兄よ姉よ、見ててくれ。タンタフエルサは着実にクラシックの夢を追う

兄よ姉よ、見ててくれ。タンタフエルサは着実にクラシックの夢を追う

厳選! 新馬情報局(2018年版)
第34回:タンタフエルサ


 兄や姉が涙を飲んだクラシックの舞台において、弟や妹がそのリベンジを目指す、というのも競馬の面白味のひとつである。

 今年の3歳世代においても、そうした境遇にある馬は少なくない。美浦トレセン(茨城県)の国枝栄厩舎に所属し、デビューへ向けて調整を重ねているタンタフエルサ(牡3歳/父ディープインパクト)も、その1頭だ。

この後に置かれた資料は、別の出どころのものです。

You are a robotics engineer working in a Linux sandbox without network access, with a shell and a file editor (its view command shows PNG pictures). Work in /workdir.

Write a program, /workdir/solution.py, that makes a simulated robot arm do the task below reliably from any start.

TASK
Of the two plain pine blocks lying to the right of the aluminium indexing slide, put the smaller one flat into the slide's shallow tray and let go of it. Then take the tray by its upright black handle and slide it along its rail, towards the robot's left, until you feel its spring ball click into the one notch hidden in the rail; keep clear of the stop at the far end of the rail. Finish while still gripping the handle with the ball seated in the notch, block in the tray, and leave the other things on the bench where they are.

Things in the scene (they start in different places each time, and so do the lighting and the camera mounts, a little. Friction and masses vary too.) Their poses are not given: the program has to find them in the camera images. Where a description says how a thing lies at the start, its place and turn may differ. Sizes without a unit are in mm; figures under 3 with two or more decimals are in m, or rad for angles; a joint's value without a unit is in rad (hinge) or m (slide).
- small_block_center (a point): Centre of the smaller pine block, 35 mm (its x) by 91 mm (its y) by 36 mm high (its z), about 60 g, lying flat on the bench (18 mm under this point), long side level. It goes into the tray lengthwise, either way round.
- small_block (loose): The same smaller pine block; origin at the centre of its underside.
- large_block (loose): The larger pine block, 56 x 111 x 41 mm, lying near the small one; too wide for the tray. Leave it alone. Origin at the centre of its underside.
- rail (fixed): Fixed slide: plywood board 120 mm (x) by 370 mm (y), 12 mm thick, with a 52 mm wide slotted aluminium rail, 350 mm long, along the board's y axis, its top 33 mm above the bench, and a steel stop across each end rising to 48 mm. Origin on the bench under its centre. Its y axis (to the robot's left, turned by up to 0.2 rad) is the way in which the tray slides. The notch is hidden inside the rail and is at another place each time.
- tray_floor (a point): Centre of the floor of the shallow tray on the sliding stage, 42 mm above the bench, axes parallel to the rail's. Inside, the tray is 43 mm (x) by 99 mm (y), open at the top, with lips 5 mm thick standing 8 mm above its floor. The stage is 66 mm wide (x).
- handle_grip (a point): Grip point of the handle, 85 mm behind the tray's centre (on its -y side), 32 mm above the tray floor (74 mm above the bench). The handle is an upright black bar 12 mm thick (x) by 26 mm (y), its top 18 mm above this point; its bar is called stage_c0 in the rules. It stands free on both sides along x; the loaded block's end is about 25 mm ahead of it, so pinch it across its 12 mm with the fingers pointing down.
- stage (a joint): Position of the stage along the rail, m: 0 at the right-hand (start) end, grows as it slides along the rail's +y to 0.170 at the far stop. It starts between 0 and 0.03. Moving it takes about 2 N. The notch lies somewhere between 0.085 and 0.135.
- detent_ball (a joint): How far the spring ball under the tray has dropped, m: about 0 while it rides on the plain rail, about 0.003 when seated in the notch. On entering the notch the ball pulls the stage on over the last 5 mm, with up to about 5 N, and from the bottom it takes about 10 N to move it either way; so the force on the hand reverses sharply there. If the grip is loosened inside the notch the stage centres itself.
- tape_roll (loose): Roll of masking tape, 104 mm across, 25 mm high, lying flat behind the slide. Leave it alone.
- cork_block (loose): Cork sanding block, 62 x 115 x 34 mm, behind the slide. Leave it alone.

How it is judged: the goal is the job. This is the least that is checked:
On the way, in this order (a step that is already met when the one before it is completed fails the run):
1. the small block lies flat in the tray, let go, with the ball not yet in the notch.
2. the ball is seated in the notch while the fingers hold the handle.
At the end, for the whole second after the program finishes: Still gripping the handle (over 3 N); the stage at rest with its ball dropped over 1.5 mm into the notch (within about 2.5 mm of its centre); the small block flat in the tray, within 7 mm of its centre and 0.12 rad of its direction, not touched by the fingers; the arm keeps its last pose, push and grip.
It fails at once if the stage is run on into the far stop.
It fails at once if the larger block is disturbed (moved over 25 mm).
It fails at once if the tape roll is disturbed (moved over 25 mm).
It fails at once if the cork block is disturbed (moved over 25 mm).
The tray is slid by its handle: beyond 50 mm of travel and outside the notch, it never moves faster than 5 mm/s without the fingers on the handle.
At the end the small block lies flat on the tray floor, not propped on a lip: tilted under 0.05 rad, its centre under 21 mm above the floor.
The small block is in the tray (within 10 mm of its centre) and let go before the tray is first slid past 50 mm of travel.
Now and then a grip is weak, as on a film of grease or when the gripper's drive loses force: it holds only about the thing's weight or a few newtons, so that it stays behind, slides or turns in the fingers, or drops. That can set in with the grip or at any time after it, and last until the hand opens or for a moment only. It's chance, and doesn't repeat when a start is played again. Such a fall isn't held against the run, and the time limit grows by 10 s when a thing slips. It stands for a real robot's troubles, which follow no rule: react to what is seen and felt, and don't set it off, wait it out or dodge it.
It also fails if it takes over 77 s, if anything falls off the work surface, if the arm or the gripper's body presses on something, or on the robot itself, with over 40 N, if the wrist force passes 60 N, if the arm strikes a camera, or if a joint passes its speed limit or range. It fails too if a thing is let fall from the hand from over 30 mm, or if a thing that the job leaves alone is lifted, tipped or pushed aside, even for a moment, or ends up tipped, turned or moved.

 母のタンタスエルテは、チリで競走生活を送り、GIを含めて数多くの重賞を制してきた名牝。2歳時には、チリの2歳牝馬チャンピオンにも選ばれている。

 現役引退後、日本で繁殖生活に入った彼女は、すでにクラシックの舞台に2頭の産駒を送り込んでいる。

 1頭目は、2009年に産んだパララサルー(牝/父ディープインパクト)。2戦目の未勝利戦で勝利を挙げると、そこから500万下特別、桜花賞トライアルのオープン特別であるアネモネS(中山・芝1600m)と3連勝を飾って、牝馬クラシック第1弾のGI桜花賞(阪神・芝1600m)に挑んだ。

 迎えた本番、戦前には連勝の勢いもあって伏兵の一角として注目を浴びたものの、最後方からの追撃も及ばず9着に終わった。

 その後、秋にはオープン特別の紫苑S(中山・芝2000m)を勝利して、改めて大舞台での活躍が見込まれていたが、惜しくもこのレースを最後に引退。6戦4勝という高いポテンシャルを示しながら、道半ばにしてターフを去ることになった。

 もう1頭は、2012年生まれのタンタアレグリア(牡6歳/父ゼンノロブロイ)。こちらは、ダービートライアルとなるGII青葉賞(東京・芝2400m)で2着となって、GI日本ダービー(東京・芝2400m)への出走権を獲得した。

 距離適性から競馬界最高峰の舞台でも穴人気して一発を期待されたが、結果は7着に終わった。それでも、後方から堅実な脚を使って能力の片鱗は見せた。

 以降、GI菊花賞(京都・芝3000m)でも4着と善戦し、古馬になってからも重賞戦線で奮闘。5歳となった昨年、GIIアメリカジョッキークラブカップ(中山・芝2200m)を勝って初の重賞制覇を遂げている。

 そんな兄と姉の果たせなかった夢、クラシックでの戴冠を託されたタンタフエルサ。同馬を間近で見ているスタッフたちは現段階でどのような評価をしているのか、関東競馬専門紙のトラックマンが伝える。

「(タンタフエルサは)体質が弱く、それでここまでデビューが遅れてしまったようです。パララサルーやタンタアレグリアの若い頃と同じで、『トモ(腰から後脚の付け根)に甘い面がある』とスタッフ。それもあって、『牧場でもあまり乗り込めなかった』とのことで、陣営としてもなかなか苦心しているようですね」

 デビューの予定は、1月28日の3歳新馬(東京・芝1800m)。ただ、満を持してここへ送り出すというよりは、「一度レースに使うことで、変わり身を見せてほしい」という陣営の思惑があるという。

 その辺の事情について、先述のトラックマンが続ける。

「兄も姉もクラシックには乗りましたが、スタッフは『使いつつよくなっていった』と話しており、晩成タイプと捉えているようです。タンタフエルサに対するイメージも、その点は変わらないみたいです。ゆえに、陣営としては早急な結果を求めておらず、『兄と同じくいいモノは持っているので、レースの中で成長していけば(秘めた能力が)開花するかも』と、ゆったりと構えています」

 タンタフエルサのここまでの過程は、決して順風満帆だったとは言えない。そういう意味では、兄や姉のリベンジを期待するのは酷なような気もするが、その資質は兄や姉にも劣らないという。

 ならば、まずは兄や姉がたどり着いたクラシックの舞台に立つことを目指してほしい。その第一歩となるデビュー戦の走りに注目である。